まとめ
- 原子番号74、元素記号Wの金属元素で、全金属中で最高の融点(約3422℃)を誇る。
- 非常に硬度が高く密度も大きいため、電球のフィラメントや切削工具の材料として広く利用される。
- 化学的に安定しており、希少金属(レアメタル)として現代のハイテク産業に欠かせない資源である。
解説
タングステンはスウェーデン語で「重い石」を意味する言葉に由来し、その名の通り金に匹敵する高い密度を持ちます。最大の特徴は、純金属の中で最も高い融点(3422℃)を有している点です。この性質により、電流を流して高温に発熱させることで光を得る白熱電球や豆電球のフィラメントとして長年重宝されてきました。高温状態でも形状を維持し、蒸発しにくいという特性が、安定した発光を可能にしています。
また、炭素と結合させた「炭化タングステン」は、ダイヤモンドに次ぐほどの硬度を持つ超硬合金の主成分となります。
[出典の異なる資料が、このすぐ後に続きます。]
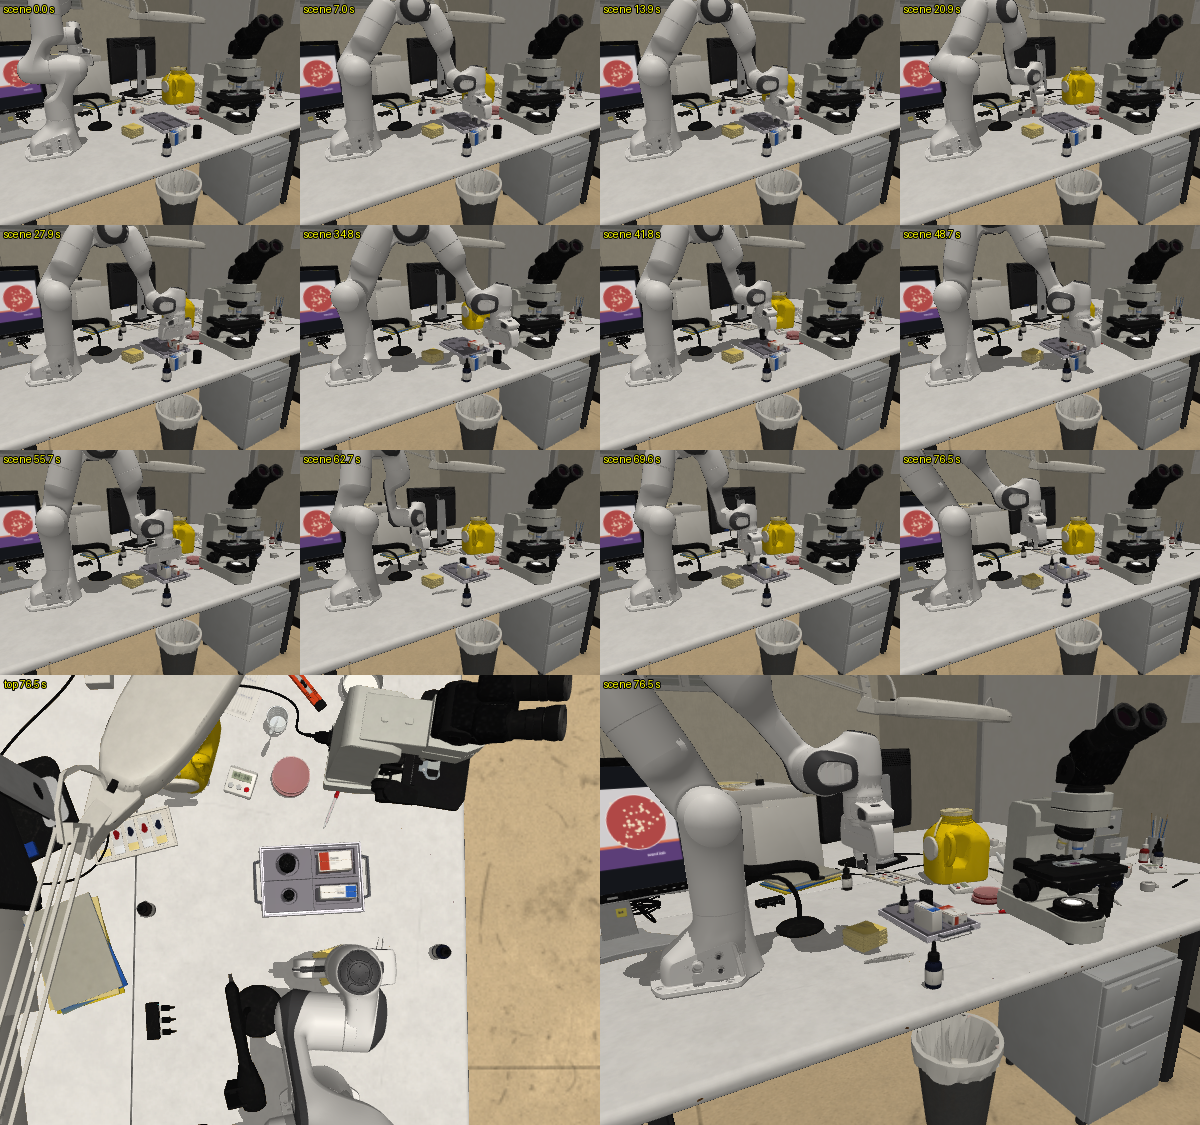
この硬さを活かし、金属加工用のドリルや旋盤の刃、さらには過酷な環境で使用される軍事用装甲や砲弾など、多岐にわたる分野で活用されています。近年はLEDの普及により電球用途は減少傾向にありますが、半導体デバイスの配線材料やX線管のターゲット、TIG溶接の電極など、代替のきかない戦略物資としての重要性はますます高まっています。
タングステンは、とても「熱に強い」のがとくちょうの金属です。ふつうの金属は、ものすごく熱くするとドロドロにとけてしまいますが、タングステンは金属の中で一番とけにくい性質を持っています。
この性質をいかして、豆電球の中にある細い線(フィラメント)に使われています。電気を流すと、タングステンがとても熱くなって、まぶしく光りだすのです。みなさんの身近なところでは、工作で使う豆電球の中で活やくしています。
また、タングステンはとても重くて、ダイヤモンドと同じくらい硬いという特ちょうもあります。そのため、ほかの金属をけずったり、あなをあけたりするためのドリルの先にも使われています。とてもたよりになる、強くて重い金属なのです。
タングステンの元素記号は「W」と書きます。これは昔、この金属がまじっているとスズがうまく取り出せなかったため、スズを食べてしまう「オオカミ(ウルフ)」のような金属だ、と呼ばれていたことに由来しているんですよ。